Au Texas, Amazon mise sur une centrale géante pour l’IA

Amazon confirme au Texas une centrale à gaz hors réseau pour ses centres de données. Un choix massif, lié à l’essor de l’IA, et très émetteur.

Amazon
Image d'illustration. Amazon — ADN

En bref

  • Amazon confirme une centrale à gaz géante
  • Elle alimentera seulement des centres de données
  • Le site pourrait battre un record d’émissions

L’essor de l’IA ne change pas seulement les logiciels. Il redessine aussi, très concrètement, la carte de l’énergie. Au Texas, Amazon a confirmé la construction d’une immense centrale à gaz destinée à ses futurs centres de données, un projet qui dit beaucoup de la pression électrique exercée par ces infrastructures.

L’IA tire désormais l’infrastructure énergétique

Depuis quelques années, les grands groupes du numérique cherchent des solutions rapides pour alimenter leurs serveurs. L’idée, ici, est simple, construire une centrale dédiée juste à côté, hors du réseau classique, un peu comme un groupe électrogène géant à l’échelle industrielle.

Ce modèle progresse parce que les centres de données consomment toujours plus. Et avec le boom de l’intelligence artificielle, cette faim énergétique s’accélère encore.

Un chantier texan aux dimensions hors norme

Le projet, baptisé GW Ranch, prévoit 35 turbines pour une capacité totale de 7,65 gigawatts. C’est plus de quatre fois la puissance du réacteur nucléaire EPR de Flamanville, et davantage que n’importe quelle centrale à gaz actuellement en activité aux Etats-Unis.

Le site doit alimenter de vastes centres de données dans le comté de Pecos, près de la frontière mexicaine. Le cabinet spécialisé Cleanview, à partir d’images satellites, a relié cette centrale à trois permis de centres de données déposés cette semaine par Amazon dans cette zone aride.

Pourquoi Amazon défend une centrale séparée du réseau

Le point clé, pour Amazon, c’est que l’installation ne sera pas connectée au réseau électrique. L’entreprise explique vouloir payer entièrement le coût réel de l’alimentation de ses opérations et affirme que cette centrale dédiée n’augmentera pas la facture d’électricité des foyers texans.
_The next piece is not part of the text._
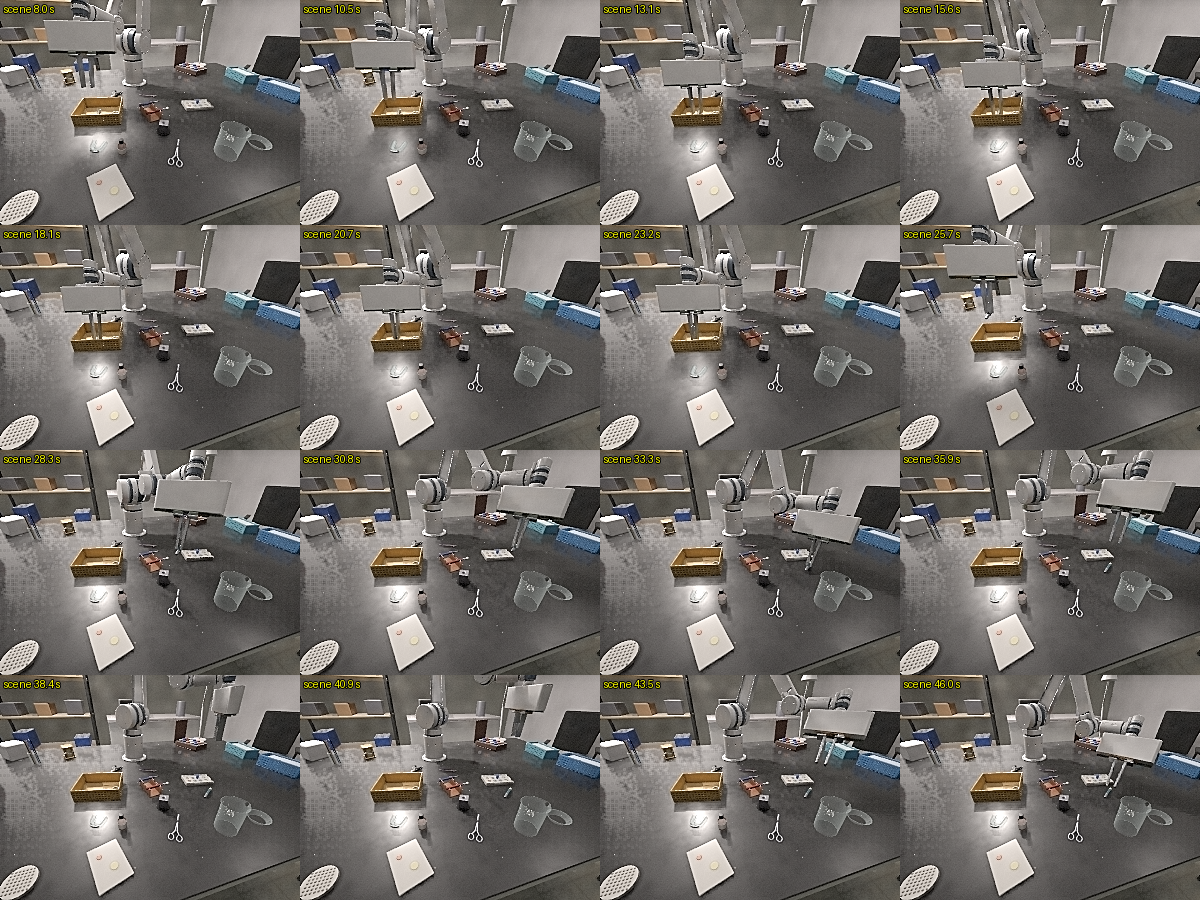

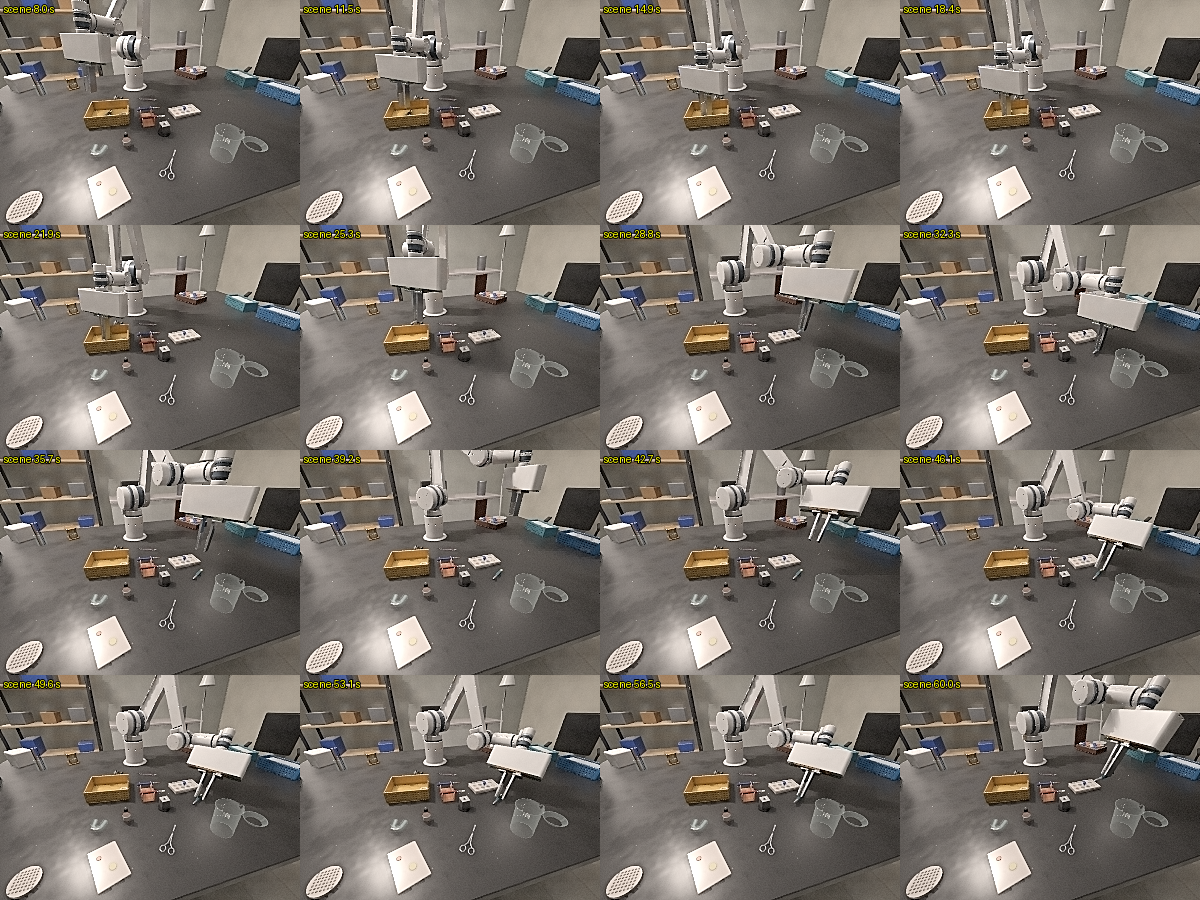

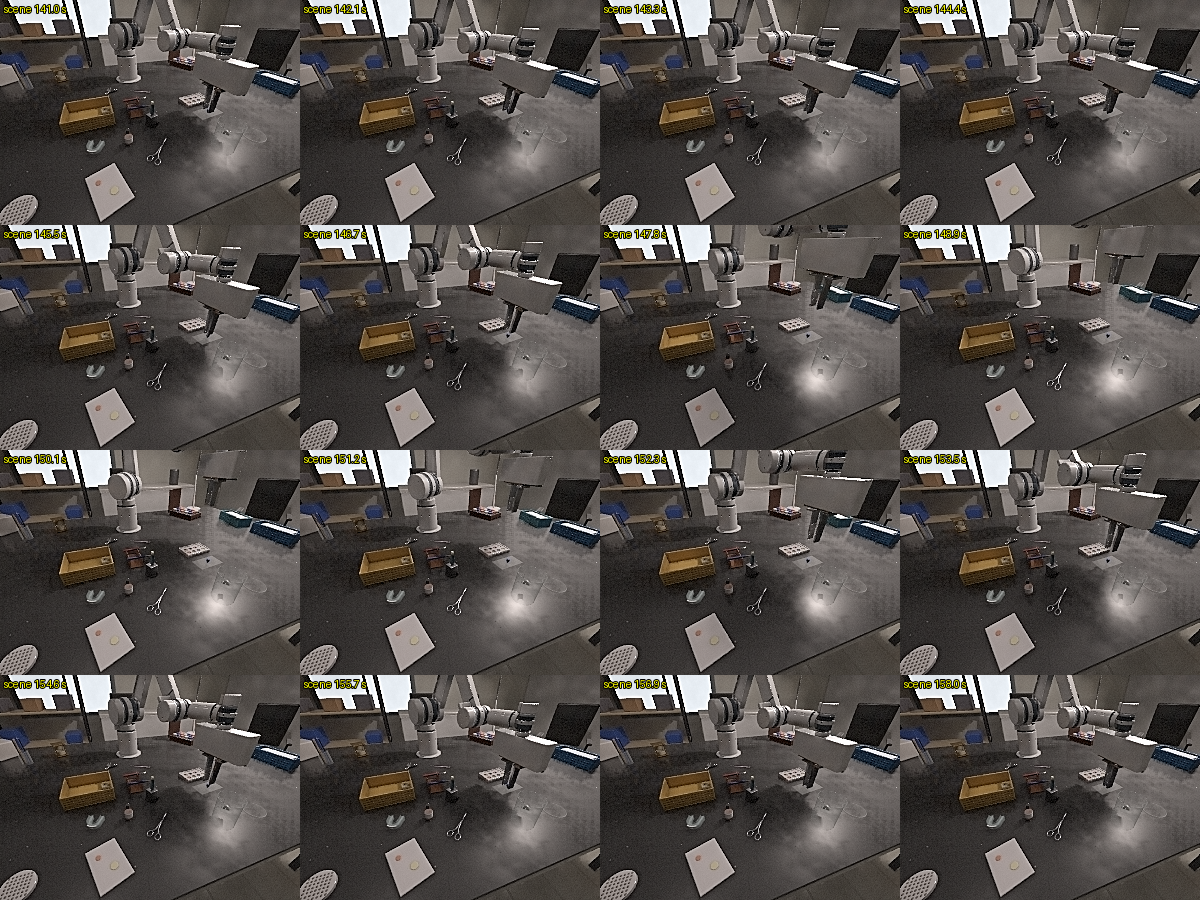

Le groupe ajoute qu’il explore l’ajout d’énergie solaire sur le site. Il dit aussi vouloir utiliser de l’eau non potable pour ne pas puiser dans le réseau local. Et maintient son objectif de neutralité carbone d’ici 2040.

Le revers climatique et sanitaire du choix du gaz

C’est là que le contraste frappe. Cette centrale a l’autorisation d’émettre plus de 30 millions de tonnes de gaz à effet de serre par an, soit davantage que toute autre infrastructure du pays.

Le gaz reste moins polluant que le charbon, oui. Mais il reste une source majeure d’émissions liées au réchauffement climatique, d’autant que la production de gaz naturel s’accompagne de fuites de méthane, un gaz à effet de serre très puissant.

S’ajoute un autre sujet, plus local et très concret, les gaz toxiques et les particules fines émis par ce type d’installation, avec des risques pour la santé. Bon, le projet texan dépasse donc largement le seul cas Amazon. Il montre jusqu’où les géants de la tech sont prêts à aller pour sécuriser l’électricité de l’IA, quitte à rouvrir de front la question du coût climatique de nos données.